Intencional ou não, o gesto de Musk revigorou os grupos neonazis em todo o mundo.
O grupo supremacista branco White Lives Matter reagiu no Telegram com a mensagem: "Obrigado por (às vezes) nos ouvires, Elon. A Chama Branca erguer-se-á de novo".
O líder do grupo neonazi americano Blood Tribe disse: "Não me interessa se isto foi um erro.
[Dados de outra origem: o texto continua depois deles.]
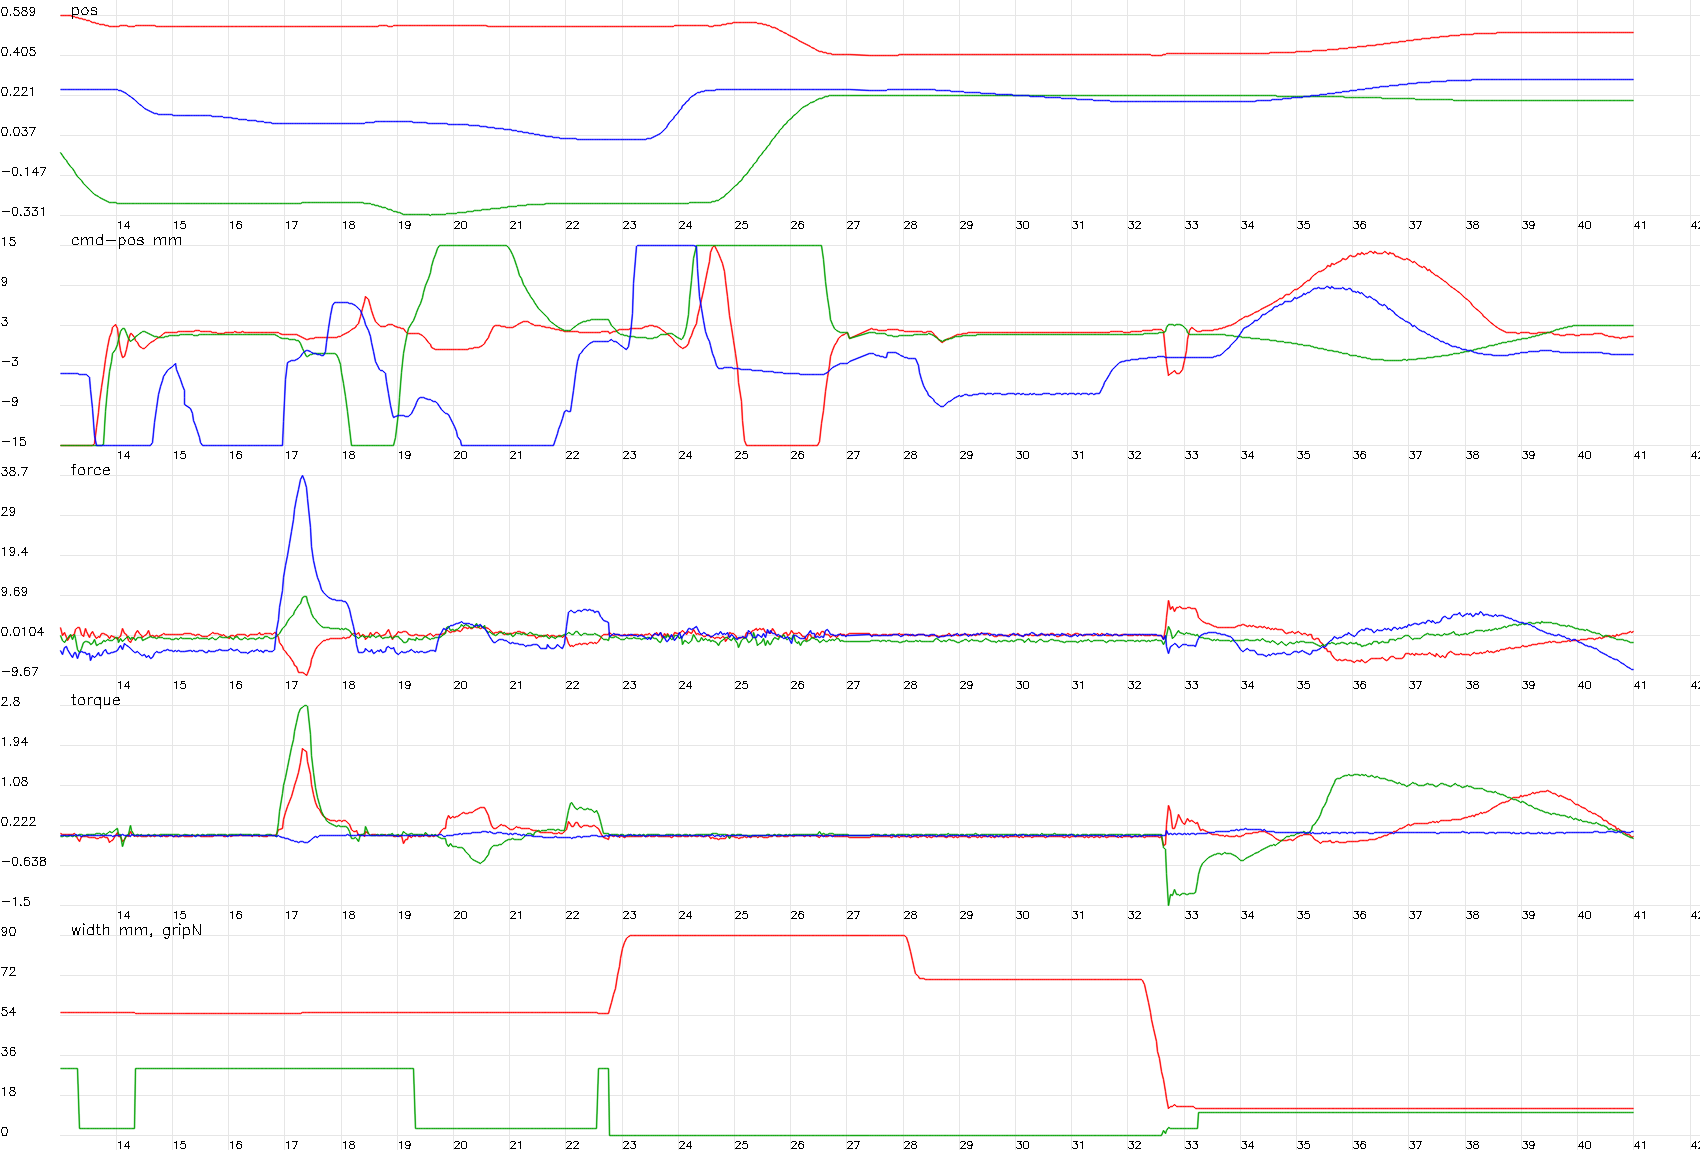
Vou aproveitar as lágrimas por causa disso".
"Já estão a acontecer coisas incríveis", escreveu Andrew Torba, fundador do Gab, uma rede social conhecida pela sua base de utilizadores de extrema-direita e supremacistas brancos, por cima de uma fotografia da saudação de Musk.
Evan Kilgore, um negacionista do Holocausto e comentador de direita, escreveu no X: "Será que Elon Musk acabou de fazer Heil Hitler... Estamos tão atrasados".
Kilgore trabalhou para um grupo de ativistas conservadores chamado Turning Point USA, que organizou um baile de pré-inauguração no domingo, com a presença do filho de Trump, Donald Trump Jr., e do vice-presidente JD Vance.
O professor Roger Griffin disse à Euronews que a visão de Trump de uma "democracia iliberal" não deve ser confundida com fascismo, mas há sinais claros de que ele e a sua comitiva estão a normalizar a radicalização da direita.
Na quarta-feira, o Presidente Trump defendeu a sua decisão de perdoar os condenados por agressão a agentes da polícia durante os ataques ao Capitólio, em janeiro de 2021, e recusou-se a descartar a possibilidade de dar a grupos extremistas como os Proud Boys e os Oath keepers um lugar na política dos EUA.
Membros de ambos os grupos de milícias de extrema-direita estavam entre os desordeiros presos pelo seu papel nos ataques, e estavam entre os que foram libertados esta semana depois de Trump ter assinado uma ordem executiva concedendo-lhes clemência.